Chi sono i beneficiari del corso? Si rivolge soprattutto ai cacciatori, agli appassionati di caccia agli ungulati (in primis il cinghiale ovviamente), a condizione che siano residenti nei comuni dell’ATC di Latina. Inoltre, sono fondamentali anche altri requisiti. Ad esempio, i partecipanti non devono avere procedimenti in corso in merito a illeciti amministrativi e non devono aver riportato condanne per reati che sono collegati alla caccia.

Stesso discorso vale per le condanne per delitti contro il sentimento per gli animali (anch’esse devono essere assenti), senza dimenticare il possesso del porto d’armi (uso caccia) in corso di validità e la disponibilità alla collaborazione alle attività di gestione faunistica che saranno organizzate dalla Provincia di Latina e dall’ATC. Verranno ammessi anche cacciatori residenti in provincia di Latina, nella regione Lazio e in quelle limitrofe, fino al completamento del numero massimo di posti.

La domanda va presentata tramite posta ordinaria o consegnata a mano entro e non oltre il prossimo 29 febbraio. Una apposita commissione fermerà il numero degli ammessi a 50: il contributo per la partecipazione ai due corsi è di cinquanta euro. I giorni scelti per lo svolgimento sono il venerdì (dalle 15 alle 20, lezione teorica), il sabato mattina e pomeriggio (lezione teorica) e domenica mattina e pomeriggio (lezione pratica e teorica).

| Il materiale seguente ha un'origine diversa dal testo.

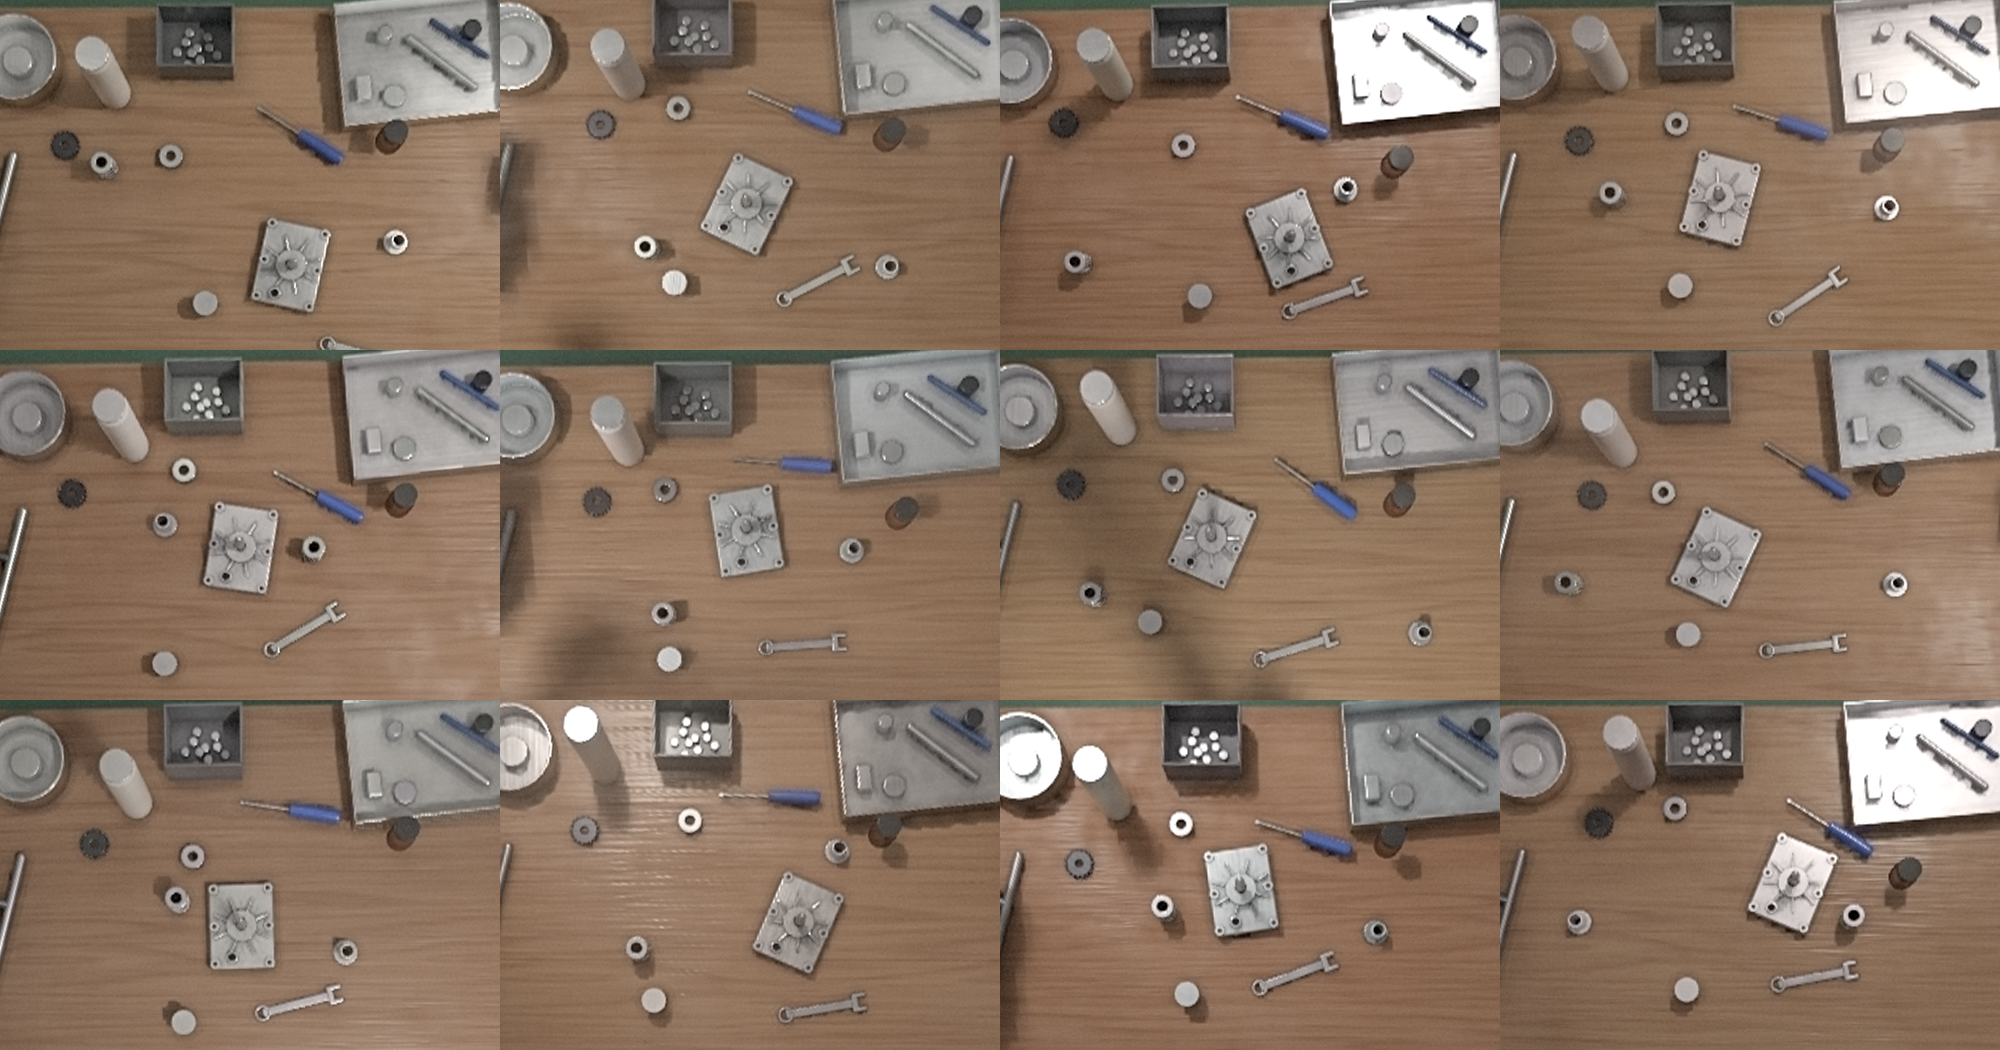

Gli argomenti che verranno trattati sono moltissimi, dunque se ne possono citare alcuni tra i più importanti. In particolare, ci sarà un inquadramento specifico dei cinghiali e degli ungulati, i sistemi di sviluppo della caccia a questi animali (in primis la girata), il prelievo venatorio, i vari sistemi di caccia a confronto (collettiva e individuale), il comportamento alle poste e l’etica venatoria. Non mancherà una lezione pratica all’esterno con tanto di addestramento, oltre all’esame finale per ottenere l’attestato.